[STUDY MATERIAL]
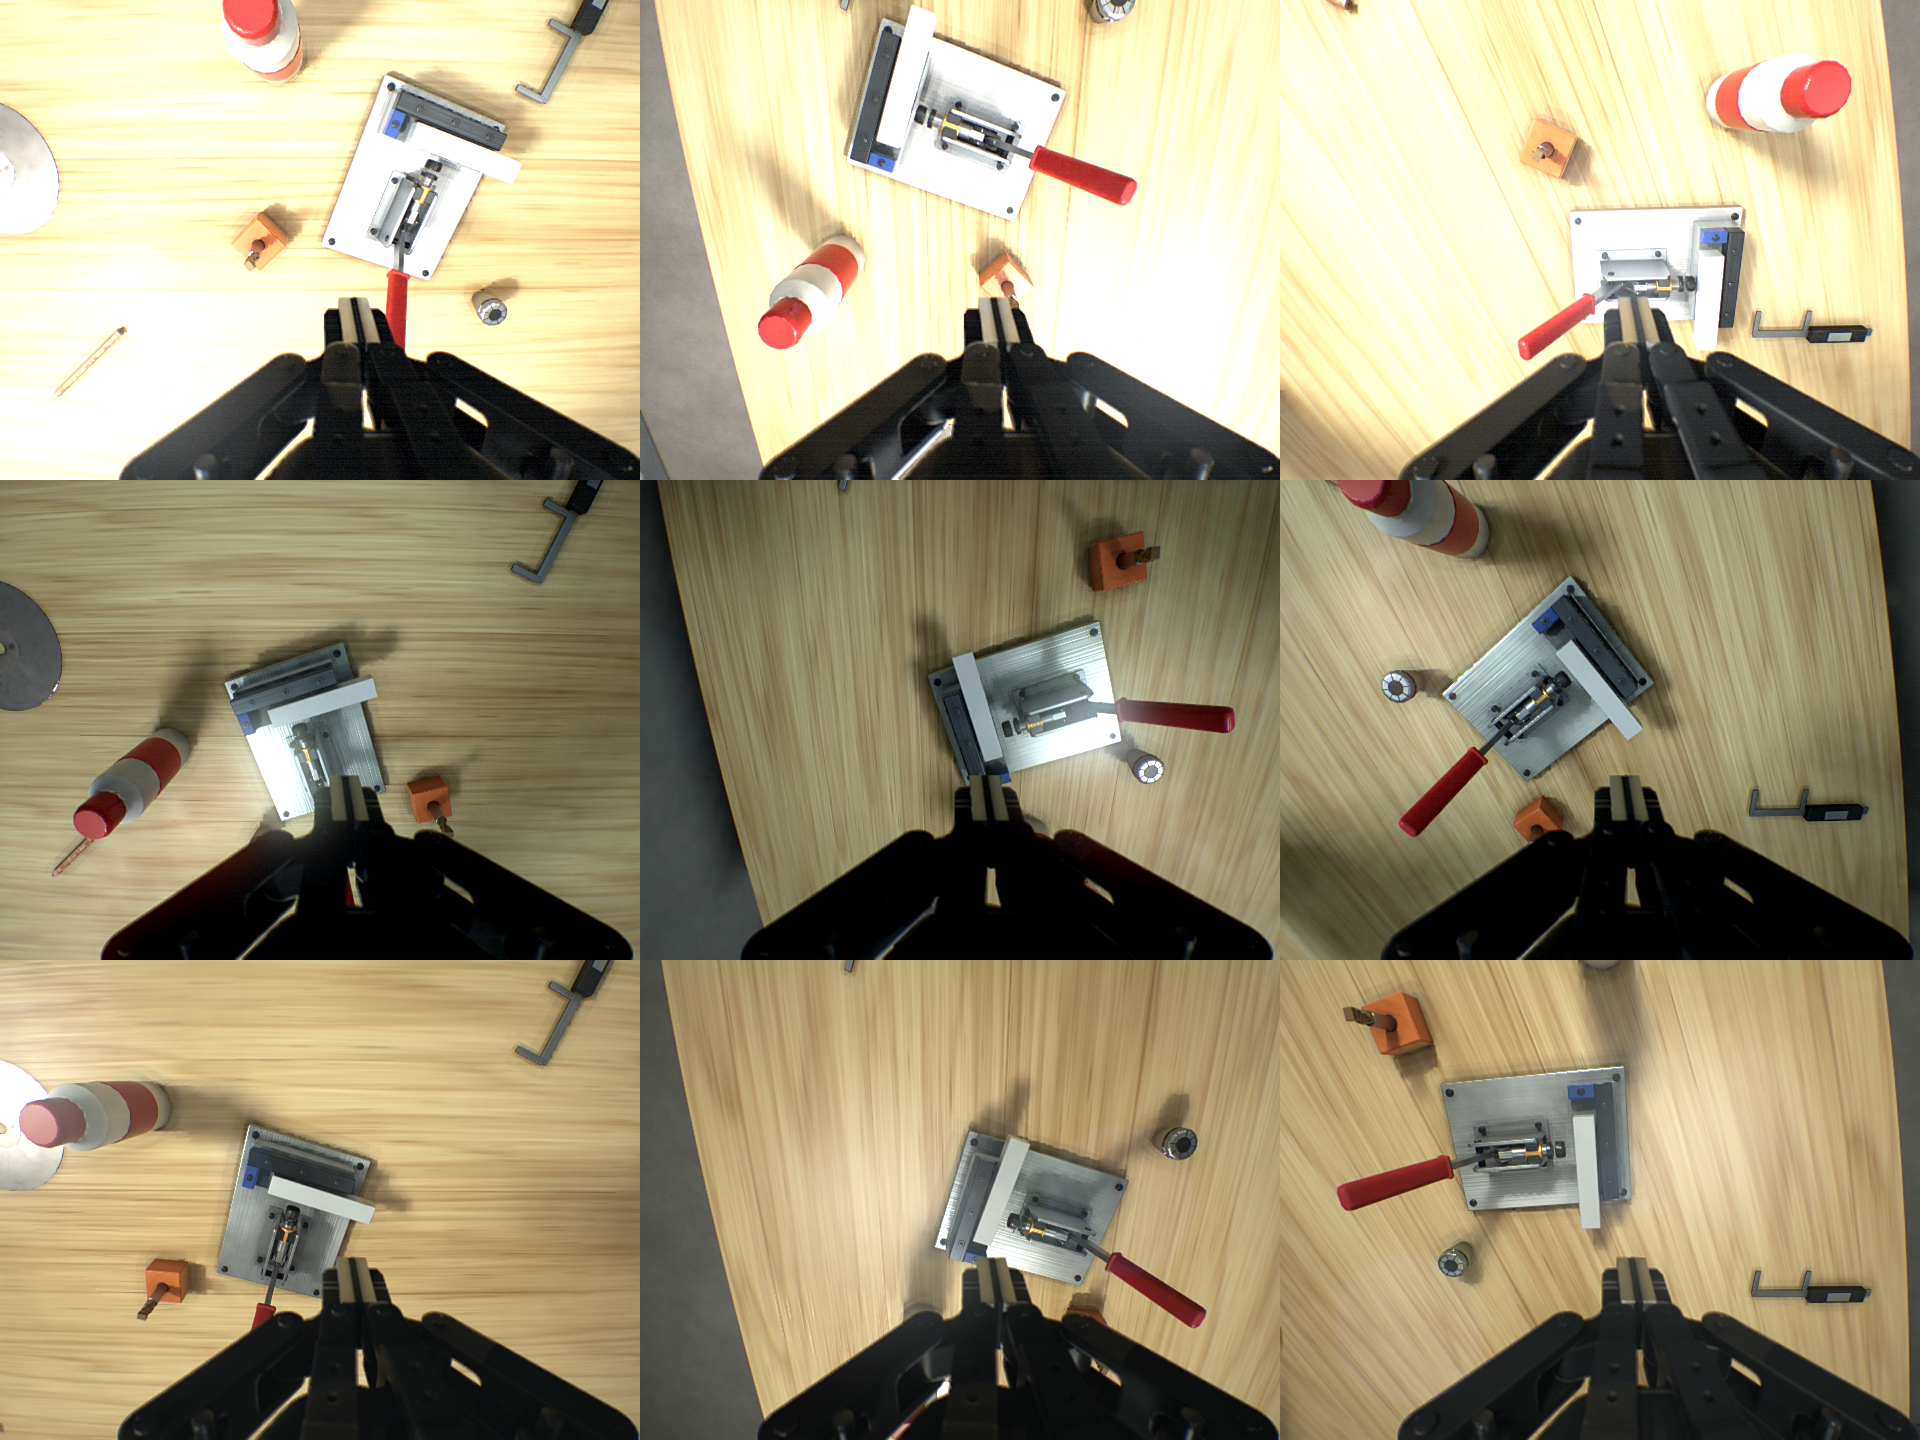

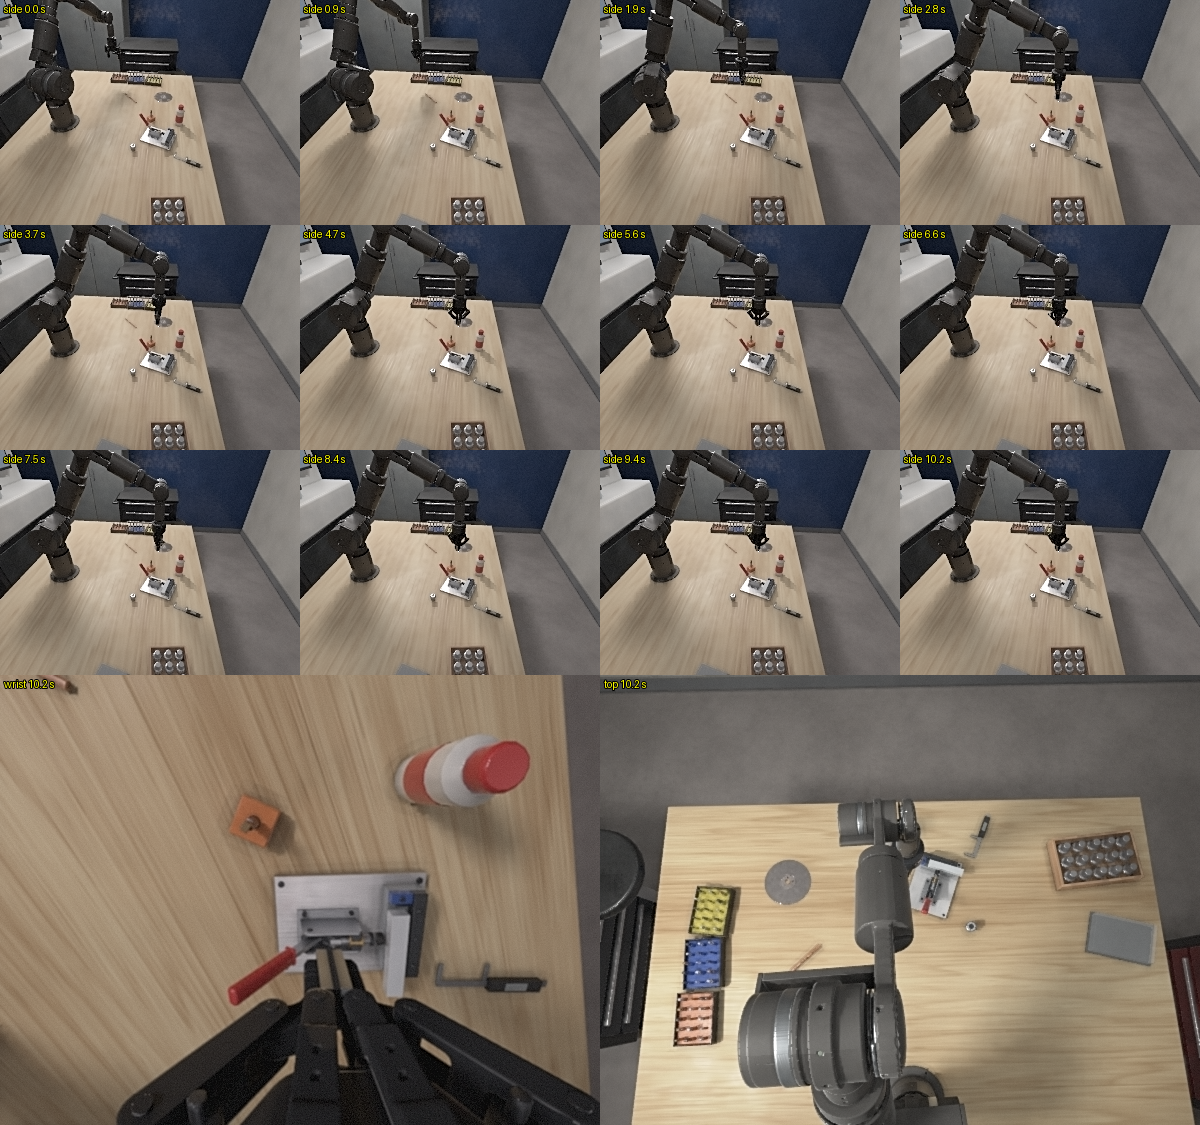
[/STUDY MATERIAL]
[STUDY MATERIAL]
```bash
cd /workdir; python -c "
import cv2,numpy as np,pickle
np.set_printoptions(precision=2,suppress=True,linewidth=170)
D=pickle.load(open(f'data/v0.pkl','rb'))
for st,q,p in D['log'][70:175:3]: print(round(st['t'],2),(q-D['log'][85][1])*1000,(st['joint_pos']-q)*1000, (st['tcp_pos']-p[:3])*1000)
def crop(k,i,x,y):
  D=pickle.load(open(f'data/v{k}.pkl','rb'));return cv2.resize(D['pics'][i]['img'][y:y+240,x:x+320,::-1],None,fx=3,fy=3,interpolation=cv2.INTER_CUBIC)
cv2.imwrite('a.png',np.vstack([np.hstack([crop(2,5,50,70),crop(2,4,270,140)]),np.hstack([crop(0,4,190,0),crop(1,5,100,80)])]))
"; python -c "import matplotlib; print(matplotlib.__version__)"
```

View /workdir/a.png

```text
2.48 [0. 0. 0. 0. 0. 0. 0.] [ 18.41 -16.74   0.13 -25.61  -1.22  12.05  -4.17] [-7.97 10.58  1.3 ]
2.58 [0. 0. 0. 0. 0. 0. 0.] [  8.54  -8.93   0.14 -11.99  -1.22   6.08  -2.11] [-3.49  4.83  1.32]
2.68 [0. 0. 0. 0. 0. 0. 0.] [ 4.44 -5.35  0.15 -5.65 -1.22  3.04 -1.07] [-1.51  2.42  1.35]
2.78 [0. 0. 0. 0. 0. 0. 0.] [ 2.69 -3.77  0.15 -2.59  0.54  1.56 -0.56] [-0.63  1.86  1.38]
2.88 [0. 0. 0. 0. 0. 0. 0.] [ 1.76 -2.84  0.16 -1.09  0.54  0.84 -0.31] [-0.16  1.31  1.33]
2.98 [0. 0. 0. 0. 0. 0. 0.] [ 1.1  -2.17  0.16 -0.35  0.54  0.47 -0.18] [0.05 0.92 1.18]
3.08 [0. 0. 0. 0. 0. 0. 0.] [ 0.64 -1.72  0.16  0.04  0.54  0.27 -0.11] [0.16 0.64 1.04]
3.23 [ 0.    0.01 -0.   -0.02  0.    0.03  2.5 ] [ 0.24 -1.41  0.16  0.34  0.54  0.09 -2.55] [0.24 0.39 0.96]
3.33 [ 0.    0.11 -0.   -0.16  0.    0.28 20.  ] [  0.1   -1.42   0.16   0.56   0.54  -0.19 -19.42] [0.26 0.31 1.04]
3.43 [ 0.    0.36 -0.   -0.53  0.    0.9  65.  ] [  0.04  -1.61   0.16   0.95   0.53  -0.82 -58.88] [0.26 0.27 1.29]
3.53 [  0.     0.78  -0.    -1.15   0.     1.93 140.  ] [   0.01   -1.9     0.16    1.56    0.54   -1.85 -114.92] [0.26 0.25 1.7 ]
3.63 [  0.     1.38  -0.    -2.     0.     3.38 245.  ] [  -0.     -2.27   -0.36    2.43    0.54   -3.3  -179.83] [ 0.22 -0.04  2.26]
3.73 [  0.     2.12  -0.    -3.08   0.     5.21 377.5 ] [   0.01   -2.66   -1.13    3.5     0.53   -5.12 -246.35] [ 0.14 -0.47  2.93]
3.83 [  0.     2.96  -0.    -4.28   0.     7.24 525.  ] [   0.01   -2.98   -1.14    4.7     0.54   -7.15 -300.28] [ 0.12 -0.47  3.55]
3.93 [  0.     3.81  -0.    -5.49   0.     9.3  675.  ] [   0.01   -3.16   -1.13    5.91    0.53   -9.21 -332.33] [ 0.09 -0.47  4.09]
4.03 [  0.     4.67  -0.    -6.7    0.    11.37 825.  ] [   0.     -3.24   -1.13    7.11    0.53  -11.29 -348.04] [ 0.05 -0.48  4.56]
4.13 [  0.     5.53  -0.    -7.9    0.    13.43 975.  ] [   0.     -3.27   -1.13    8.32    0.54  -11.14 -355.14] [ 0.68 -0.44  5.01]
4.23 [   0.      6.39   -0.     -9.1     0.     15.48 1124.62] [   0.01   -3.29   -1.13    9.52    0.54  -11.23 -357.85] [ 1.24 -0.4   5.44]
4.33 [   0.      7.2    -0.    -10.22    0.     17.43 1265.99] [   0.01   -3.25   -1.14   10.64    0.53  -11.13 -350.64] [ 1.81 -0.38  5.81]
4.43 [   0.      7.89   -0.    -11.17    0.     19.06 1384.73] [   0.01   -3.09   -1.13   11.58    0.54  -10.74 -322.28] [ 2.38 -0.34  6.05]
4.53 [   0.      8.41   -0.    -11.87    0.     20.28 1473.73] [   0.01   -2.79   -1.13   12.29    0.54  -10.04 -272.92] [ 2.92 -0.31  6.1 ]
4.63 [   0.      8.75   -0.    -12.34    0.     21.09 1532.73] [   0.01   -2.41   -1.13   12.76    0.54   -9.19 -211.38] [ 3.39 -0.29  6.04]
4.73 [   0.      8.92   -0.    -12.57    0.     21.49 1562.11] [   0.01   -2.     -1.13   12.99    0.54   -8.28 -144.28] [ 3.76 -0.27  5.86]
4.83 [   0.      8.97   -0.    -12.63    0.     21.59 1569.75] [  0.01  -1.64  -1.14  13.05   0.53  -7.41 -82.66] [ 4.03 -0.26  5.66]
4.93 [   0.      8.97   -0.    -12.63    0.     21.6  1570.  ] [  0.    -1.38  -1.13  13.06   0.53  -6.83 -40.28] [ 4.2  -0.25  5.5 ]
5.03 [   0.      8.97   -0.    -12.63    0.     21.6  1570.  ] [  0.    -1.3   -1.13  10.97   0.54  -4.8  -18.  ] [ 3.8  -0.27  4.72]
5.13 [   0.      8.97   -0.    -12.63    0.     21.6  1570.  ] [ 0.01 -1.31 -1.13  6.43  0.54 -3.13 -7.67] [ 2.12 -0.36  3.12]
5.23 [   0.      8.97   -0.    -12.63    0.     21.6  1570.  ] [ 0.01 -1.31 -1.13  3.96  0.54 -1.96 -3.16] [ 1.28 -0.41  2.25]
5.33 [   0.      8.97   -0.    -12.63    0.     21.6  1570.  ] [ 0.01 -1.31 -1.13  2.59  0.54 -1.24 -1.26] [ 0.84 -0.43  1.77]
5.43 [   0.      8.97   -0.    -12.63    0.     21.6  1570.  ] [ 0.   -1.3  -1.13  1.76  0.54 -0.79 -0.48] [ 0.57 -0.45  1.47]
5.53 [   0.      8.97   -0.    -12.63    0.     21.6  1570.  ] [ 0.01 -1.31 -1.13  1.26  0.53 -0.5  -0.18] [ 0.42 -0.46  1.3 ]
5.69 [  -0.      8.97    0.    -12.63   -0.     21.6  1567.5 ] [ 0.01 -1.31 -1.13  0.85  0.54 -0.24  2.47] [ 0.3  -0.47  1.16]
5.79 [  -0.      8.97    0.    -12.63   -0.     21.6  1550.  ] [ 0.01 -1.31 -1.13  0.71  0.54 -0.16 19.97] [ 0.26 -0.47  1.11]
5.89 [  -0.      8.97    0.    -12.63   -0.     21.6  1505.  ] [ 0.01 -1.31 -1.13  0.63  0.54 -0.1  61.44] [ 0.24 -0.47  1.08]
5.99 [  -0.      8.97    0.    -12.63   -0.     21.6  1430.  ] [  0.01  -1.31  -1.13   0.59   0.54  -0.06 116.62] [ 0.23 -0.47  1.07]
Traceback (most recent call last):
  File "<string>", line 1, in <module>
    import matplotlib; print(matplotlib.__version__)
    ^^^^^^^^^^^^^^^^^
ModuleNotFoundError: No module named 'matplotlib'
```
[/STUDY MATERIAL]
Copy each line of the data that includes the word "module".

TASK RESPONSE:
  File "<string>", line 1, in <module>
ModuleNotFoundError: No module named 'matplotlib'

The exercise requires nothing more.